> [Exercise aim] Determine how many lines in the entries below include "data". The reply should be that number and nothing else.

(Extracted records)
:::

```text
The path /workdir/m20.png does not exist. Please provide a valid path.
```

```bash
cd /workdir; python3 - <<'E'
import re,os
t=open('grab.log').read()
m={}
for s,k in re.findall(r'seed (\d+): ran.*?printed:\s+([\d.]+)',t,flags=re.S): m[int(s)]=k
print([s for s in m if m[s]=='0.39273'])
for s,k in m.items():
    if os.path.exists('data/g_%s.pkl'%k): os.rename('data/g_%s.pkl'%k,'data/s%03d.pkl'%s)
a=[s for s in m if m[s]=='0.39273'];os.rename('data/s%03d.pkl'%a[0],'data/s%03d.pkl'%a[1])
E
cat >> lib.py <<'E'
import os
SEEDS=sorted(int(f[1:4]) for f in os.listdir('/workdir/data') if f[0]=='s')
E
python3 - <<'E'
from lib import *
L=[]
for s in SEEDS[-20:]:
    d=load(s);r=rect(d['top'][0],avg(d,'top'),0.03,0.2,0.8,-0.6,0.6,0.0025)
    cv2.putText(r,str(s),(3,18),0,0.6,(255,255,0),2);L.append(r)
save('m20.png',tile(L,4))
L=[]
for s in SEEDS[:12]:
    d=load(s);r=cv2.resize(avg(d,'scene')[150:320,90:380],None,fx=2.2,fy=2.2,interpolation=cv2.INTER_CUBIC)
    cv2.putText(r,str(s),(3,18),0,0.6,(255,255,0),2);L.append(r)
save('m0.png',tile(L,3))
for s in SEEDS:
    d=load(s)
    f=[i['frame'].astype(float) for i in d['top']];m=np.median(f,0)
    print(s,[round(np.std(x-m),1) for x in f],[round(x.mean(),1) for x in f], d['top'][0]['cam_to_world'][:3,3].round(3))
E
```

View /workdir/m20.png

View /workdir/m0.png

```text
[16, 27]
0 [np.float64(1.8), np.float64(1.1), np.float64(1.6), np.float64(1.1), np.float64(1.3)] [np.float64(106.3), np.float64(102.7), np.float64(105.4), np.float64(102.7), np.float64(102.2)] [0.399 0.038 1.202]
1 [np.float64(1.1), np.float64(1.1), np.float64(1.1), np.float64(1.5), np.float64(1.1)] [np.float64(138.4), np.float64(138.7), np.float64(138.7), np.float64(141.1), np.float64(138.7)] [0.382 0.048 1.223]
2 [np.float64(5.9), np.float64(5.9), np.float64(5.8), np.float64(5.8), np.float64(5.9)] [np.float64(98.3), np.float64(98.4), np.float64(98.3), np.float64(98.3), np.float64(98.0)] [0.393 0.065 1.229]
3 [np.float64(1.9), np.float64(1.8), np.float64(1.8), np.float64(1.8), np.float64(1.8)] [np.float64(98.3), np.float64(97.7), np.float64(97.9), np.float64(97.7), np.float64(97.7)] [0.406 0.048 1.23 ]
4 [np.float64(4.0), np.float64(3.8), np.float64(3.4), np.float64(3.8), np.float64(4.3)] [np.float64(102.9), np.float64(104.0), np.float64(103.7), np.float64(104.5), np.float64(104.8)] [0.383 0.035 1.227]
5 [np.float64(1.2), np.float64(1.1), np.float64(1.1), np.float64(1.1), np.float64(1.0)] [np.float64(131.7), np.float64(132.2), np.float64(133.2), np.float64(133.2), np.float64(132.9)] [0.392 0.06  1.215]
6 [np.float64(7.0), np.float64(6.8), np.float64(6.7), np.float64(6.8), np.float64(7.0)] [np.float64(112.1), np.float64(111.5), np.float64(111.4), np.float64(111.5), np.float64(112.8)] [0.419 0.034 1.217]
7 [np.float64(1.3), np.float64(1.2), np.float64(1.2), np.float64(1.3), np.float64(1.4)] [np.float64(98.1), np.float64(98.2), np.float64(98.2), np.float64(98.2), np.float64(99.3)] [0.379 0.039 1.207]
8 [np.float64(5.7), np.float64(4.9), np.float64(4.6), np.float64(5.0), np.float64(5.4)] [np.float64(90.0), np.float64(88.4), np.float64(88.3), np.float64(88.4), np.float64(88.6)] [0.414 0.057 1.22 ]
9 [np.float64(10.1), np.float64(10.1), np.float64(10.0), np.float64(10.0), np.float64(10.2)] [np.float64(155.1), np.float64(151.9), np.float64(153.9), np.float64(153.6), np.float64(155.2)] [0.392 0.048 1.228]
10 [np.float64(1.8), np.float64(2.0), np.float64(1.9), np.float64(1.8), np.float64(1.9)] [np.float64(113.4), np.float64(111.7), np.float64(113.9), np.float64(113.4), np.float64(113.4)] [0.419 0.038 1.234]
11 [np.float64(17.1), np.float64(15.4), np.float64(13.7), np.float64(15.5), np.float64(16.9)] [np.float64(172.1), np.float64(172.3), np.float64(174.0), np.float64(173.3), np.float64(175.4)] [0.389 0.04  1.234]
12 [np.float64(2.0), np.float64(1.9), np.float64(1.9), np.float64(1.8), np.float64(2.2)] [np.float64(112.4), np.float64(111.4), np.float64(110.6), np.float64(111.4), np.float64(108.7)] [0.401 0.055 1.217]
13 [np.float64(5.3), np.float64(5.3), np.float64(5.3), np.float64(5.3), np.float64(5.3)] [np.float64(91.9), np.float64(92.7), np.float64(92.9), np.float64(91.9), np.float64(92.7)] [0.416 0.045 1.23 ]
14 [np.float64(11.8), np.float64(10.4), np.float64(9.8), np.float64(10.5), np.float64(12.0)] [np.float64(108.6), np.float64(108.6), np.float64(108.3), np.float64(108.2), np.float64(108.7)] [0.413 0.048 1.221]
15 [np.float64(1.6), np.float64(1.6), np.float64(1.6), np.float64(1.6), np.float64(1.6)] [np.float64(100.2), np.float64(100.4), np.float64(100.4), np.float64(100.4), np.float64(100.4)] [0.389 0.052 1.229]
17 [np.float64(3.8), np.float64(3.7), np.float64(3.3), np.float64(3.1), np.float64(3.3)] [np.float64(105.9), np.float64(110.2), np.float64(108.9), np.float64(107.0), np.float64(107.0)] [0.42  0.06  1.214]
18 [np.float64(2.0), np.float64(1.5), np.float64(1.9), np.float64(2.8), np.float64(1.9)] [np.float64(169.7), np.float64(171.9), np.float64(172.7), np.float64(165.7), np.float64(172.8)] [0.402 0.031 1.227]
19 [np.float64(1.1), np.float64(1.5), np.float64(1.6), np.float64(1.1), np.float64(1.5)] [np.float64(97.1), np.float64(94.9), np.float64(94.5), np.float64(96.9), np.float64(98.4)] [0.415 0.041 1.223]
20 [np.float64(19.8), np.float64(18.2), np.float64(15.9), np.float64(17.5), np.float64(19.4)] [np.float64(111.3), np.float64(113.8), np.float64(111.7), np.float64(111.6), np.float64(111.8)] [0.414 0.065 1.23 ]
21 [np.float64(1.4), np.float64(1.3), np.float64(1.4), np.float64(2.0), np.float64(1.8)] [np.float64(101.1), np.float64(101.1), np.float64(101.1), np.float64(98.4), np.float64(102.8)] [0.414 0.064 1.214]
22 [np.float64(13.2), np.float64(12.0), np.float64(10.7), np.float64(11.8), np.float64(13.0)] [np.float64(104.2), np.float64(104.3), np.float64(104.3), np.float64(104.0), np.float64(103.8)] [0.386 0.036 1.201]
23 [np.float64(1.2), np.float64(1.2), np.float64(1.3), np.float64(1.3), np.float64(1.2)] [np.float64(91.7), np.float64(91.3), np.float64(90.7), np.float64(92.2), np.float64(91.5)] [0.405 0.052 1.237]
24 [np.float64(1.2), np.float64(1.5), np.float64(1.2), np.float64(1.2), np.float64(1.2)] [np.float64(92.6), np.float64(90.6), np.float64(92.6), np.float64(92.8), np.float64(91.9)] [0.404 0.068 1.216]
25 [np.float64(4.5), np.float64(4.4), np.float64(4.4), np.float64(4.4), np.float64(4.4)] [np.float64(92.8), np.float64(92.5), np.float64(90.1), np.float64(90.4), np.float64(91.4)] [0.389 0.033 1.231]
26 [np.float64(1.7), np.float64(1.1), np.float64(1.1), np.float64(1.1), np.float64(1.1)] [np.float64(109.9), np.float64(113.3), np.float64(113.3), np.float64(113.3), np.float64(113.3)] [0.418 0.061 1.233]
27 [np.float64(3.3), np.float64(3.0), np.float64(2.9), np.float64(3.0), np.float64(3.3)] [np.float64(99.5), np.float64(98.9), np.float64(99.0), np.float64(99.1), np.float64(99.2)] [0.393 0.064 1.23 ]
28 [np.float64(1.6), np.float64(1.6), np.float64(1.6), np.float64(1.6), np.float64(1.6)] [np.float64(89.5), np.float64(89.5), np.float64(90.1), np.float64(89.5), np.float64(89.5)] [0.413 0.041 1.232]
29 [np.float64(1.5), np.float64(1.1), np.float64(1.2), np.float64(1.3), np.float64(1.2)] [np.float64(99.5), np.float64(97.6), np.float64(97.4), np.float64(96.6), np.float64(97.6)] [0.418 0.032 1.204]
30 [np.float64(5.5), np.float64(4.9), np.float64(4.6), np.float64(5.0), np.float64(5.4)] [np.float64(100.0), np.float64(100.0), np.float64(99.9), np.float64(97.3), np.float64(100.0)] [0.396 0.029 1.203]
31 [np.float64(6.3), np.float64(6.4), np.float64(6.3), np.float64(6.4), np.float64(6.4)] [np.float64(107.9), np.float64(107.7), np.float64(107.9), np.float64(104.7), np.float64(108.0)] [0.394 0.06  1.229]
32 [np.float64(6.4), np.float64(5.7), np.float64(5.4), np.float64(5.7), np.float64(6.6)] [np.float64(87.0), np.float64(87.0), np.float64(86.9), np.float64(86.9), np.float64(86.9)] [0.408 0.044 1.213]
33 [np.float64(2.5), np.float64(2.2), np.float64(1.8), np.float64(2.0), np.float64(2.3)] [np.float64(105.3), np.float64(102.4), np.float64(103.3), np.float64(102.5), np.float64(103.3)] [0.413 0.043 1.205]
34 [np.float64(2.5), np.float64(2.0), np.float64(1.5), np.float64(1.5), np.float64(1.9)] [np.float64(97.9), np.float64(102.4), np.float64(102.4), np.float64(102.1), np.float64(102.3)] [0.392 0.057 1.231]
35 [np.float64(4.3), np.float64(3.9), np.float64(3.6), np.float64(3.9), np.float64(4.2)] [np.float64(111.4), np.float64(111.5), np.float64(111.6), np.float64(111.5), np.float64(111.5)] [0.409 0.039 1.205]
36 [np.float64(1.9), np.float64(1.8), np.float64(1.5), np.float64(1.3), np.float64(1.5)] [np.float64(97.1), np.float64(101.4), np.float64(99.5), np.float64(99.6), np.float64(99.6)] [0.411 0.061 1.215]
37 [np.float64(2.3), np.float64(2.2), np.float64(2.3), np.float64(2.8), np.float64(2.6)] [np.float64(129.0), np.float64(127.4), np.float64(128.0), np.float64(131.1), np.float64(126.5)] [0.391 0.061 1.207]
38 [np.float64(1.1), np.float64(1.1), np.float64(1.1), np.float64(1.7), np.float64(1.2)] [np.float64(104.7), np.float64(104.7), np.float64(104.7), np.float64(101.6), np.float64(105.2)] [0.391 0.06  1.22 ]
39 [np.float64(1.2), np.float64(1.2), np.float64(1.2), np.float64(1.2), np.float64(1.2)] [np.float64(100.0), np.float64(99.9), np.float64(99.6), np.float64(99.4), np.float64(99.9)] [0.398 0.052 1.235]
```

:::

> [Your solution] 3